What’s not normal is when Roger made you, as on-air talent, twirl for him, to see how you look from behind. He’d be lying on his office couch, feet up. I remember he had me sit on his lap. He didn’t think I was projecting my voice properly and wanted to feel my diaphragm. I knew this was not OK. But all the women there who wanted a career walked this fine line with Roger.
That’s worlds apart from Weinstein is accused of doing but it really is amazing he could get away with something so blatant for so long. Ailes resigned in July of 2016 after former host Gretchen Carlson filed a lawsuit against him. He died in May of this year.
Other actresses who wrote about their decisions to make accusations against Harvey Weinstein include Mira Sorvino and Natasha Henstridge. Sorvino writes:
I have been an advocate for women and girl victims as UNODC goodwill ambassador against human trafficking since 2009, but it’s so much harder to come forward and be your own voice of, “Hey, I’ve been haunted for 20 years by what you did to me.” And I got away without being raped, not like so many of the other people we’ve found out about recently. But I’ve been afraid of him ever since. Every time I saw him at any public event, I plastered on this false smile, just trying to get past it, like everything is normal…
Once I decided to tell my story in print, so that other women and girls would not be victimized by Harvey Weinstein, I felt an enormous peace wash over me — that I had the courage to tell the truth about a beast, and in doing so ended his dominion of intimidation that had lasted over two decades.
Actress Natasha Henstridge said she struggled with labeling herself a victim:
I don’t like being a victim, or the idea of people thinking of me as weak. But to be a victim doesn’t mean you’re weak, it means that somebody did something bad to you. I had to come to grips with that. I spent three and a half weeks after the stories came out teetering constantly. It was like PTSD.

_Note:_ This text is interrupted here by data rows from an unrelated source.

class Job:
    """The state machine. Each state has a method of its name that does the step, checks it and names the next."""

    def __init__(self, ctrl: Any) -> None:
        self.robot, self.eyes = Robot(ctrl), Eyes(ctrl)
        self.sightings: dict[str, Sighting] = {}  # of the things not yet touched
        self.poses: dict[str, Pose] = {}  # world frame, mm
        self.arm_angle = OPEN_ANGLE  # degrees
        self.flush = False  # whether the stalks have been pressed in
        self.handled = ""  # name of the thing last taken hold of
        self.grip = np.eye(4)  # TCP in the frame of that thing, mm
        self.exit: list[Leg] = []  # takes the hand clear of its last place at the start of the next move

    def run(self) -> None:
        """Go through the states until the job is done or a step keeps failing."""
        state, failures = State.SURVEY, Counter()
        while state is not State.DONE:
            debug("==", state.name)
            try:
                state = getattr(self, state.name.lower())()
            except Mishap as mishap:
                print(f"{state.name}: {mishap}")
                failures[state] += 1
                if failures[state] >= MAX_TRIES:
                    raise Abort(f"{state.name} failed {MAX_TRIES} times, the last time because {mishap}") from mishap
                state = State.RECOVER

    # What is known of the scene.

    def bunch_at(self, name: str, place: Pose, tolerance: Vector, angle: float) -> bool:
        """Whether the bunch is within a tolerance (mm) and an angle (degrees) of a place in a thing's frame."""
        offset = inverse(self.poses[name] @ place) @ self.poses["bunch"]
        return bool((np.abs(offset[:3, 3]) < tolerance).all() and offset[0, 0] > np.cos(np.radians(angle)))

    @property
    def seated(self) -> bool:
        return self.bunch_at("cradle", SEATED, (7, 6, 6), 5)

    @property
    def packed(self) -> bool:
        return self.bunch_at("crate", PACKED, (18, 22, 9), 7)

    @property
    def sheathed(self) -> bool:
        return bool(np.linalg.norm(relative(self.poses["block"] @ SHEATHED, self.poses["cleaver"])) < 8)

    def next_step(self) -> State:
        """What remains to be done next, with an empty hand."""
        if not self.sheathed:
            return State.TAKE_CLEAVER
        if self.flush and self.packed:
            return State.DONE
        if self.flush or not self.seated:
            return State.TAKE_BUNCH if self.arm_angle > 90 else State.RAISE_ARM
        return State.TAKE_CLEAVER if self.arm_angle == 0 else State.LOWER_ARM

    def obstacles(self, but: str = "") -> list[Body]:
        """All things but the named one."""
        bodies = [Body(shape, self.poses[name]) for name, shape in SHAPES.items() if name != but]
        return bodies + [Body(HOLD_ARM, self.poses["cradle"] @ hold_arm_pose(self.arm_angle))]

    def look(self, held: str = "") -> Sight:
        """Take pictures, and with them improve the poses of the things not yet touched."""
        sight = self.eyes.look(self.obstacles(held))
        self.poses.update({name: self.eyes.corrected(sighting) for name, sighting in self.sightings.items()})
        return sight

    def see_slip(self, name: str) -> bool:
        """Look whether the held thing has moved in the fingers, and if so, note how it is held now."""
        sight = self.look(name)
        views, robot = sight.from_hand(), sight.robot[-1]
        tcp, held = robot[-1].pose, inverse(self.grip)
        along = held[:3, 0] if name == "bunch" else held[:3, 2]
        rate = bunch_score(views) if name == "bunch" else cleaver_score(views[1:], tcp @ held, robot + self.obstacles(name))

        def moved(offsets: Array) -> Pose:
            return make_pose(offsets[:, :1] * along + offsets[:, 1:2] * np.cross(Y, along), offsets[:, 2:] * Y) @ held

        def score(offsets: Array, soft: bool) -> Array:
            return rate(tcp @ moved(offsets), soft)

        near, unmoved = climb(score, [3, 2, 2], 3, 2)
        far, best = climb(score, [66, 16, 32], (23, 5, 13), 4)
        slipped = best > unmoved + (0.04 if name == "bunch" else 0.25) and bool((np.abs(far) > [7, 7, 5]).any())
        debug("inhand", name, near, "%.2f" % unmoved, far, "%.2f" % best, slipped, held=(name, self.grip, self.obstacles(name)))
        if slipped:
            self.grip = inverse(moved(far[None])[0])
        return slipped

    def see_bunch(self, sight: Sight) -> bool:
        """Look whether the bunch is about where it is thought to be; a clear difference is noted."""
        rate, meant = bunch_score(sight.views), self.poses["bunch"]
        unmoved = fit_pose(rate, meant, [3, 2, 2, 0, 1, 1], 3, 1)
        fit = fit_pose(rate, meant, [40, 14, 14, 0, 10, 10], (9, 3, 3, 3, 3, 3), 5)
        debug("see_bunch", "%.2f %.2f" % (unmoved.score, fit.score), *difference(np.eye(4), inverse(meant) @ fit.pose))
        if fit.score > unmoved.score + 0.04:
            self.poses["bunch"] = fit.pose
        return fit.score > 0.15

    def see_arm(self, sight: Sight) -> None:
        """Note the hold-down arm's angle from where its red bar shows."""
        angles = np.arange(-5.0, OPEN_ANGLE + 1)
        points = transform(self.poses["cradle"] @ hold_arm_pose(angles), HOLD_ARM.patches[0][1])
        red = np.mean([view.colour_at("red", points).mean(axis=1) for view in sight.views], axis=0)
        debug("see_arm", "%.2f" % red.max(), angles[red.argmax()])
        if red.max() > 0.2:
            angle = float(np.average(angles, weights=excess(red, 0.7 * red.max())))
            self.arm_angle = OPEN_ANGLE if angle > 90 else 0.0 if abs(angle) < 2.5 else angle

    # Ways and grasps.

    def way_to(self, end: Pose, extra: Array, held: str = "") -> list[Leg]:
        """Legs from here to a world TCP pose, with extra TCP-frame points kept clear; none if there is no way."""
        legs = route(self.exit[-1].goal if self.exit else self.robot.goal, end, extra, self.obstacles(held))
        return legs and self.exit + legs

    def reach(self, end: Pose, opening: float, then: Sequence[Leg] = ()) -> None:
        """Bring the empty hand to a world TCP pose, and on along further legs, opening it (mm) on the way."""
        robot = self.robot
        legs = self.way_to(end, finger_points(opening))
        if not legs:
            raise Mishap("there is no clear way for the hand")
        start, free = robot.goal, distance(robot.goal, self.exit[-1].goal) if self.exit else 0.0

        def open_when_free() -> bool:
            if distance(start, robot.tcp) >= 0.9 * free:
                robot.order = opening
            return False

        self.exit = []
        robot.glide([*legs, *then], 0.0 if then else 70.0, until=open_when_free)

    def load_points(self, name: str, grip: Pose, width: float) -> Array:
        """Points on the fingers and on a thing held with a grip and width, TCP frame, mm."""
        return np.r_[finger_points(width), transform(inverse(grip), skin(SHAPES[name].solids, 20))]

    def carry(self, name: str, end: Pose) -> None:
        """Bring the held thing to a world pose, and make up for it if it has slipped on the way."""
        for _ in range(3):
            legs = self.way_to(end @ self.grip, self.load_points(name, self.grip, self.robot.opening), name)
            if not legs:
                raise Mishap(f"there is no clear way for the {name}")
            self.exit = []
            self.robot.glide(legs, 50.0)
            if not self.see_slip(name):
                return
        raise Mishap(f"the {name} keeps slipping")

Meanwhile, Rose McGowan continues to scorch the earth in her #RoseArmy campaign against Weinstein. Today McGowan tweeted that Meryl Streep was a “lie” and also went after her former co-star Alyssa Milano for sympathizing with Weinstein’s estranged wife. “Alyssa, maybe you and Georgina can call up Camille Cosby,” McGowan said on Twitter, referring to the wife of accused rapist Bill Cosby.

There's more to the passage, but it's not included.